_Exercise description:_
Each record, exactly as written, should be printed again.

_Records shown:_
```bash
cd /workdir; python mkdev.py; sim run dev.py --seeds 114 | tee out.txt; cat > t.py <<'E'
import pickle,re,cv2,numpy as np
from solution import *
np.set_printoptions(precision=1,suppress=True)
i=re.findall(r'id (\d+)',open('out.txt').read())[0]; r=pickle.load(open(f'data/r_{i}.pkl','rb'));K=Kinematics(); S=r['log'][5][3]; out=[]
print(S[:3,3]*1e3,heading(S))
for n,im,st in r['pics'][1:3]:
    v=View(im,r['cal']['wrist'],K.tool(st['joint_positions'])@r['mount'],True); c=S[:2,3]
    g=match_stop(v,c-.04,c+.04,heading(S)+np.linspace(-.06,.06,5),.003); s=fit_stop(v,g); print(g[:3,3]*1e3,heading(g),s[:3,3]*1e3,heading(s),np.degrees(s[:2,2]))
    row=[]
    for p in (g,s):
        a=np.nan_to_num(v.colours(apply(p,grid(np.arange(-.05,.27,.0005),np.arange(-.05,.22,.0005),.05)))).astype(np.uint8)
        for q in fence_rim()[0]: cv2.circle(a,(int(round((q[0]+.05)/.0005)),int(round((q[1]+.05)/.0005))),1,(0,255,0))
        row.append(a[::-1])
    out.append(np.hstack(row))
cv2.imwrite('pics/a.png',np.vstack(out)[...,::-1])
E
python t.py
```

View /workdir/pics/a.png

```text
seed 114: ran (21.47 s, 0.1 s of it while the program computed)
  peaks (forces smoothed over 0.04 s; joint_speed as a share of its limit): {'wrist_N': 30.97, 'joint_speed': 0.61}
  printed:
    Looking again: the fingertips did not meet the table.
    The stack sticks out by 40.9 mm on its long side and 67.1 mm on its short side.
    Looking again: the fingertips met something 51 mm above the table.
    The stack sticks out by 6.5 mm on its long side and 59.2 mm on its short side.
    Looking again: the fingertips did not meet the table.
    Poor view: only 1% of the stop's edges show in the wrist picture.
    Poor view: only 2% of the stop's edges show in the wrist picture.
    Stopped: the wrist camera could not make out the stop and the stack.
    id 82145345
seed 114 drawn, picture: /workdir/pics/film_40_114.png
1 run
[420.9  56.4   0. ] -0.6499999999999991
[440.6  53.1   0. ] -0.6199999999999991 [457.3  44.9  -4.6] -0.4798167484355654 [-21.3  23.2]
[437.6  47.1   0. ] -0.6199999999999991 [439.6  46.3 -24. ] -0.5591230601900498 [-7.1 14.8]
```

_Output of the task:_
```bash
cd /workdir; python mkdev.py; sim run dev.py --seeds 114 | tee out.txt; cat > t.py <<'E'
import pickle,re,cv2,numpy as np
from solution import *
np.set_printoptions(precision=1,suppress=True)
i=re.findall(r'id (\d+)',open('out.txt').read())[0]; r=pickle.load(open(f'data/r_{i}.pkl','rb'));K=Kinematics(); S=r['log'][5][3]; out=[]
print(S[:3,3]*1e3,heading(S))
for n,im,st in r['pics'][1:3]:
    v=View(im,r['cal']['wrist'],K.tool(st['joint_positions'])@r['mount'],True); c=S[:2,3]
    g=match_stop(v,c-.04,c+.04,heading(S)+np.linspace(-.06,.06,5),.003); s=fit_stop(v,g); print(g[:3,3]*1e3,heading(g),s[:3,3]*1e3,heading(s),np.degrees(s[:2,2]))
    row=[]
    for p in (g,s):
        a=np.nan_to_num(v.colours(apply(p,grid(np.arange(-.05,.27,.0005),np.arange(-.05,.22,.0005),.05)))).astype(np.uint8)
        for q in fence_rim()[0]: cv2.circle(a,(int(round((q[0]+.05)/.0005)),int(round((q[1]+.05)/.0005))),1,(0,255,0))
        row.append(a[::-1])
    out.append(np.hstack(row))
cv2.imwrite('pics/a.png',np.vstack(out)[...,::-1])
E
python t.py
```

View /workdir/pics/a.png

```text
seed 114: ran (21.47 s, 0.1 s of it while the program computed)
  peaks (forces smoothed over 0.04 s; joint_speed as a share of its limit): {'wrist_N': 30.97, 'joint_speed': 0.61}
  printed:
    Looking again: the fingertips did not meet the table.
    The stack sticks out by 40.9 mm on its long side and 67.1 mm on its short side.
    Looking again: the fingertips met something 51 mm above the table.
    The stack sticks out by 6.5 mm on its long side and 59.2 mm on its short side.
    Looking again: the fingertips did not meet the table.
    Poor view: only 1% of the stop's edges show in the wrist picture.
    Poor view: only 2% of the stop's edges show in the wrist picture.
    Stopped: the wrist camera could not make out the stop and the stack.
    id 82145345
seed 114 drawn, picture: /workdir/pics/film_40_114.png
1 run
[420.9  56.4   0. ] -0.6499999999999991
[440.6  53.1   0. ] -0.6199999999999991 [457.3  44.9  -4.6] -0.4798167484355654 [-21.3  23.2]
[437.6  47.1   0. ] -0.6199999999999991 [439.6  46.3 -24. ] -0.5591230601900498 [-7.1 14.8]
```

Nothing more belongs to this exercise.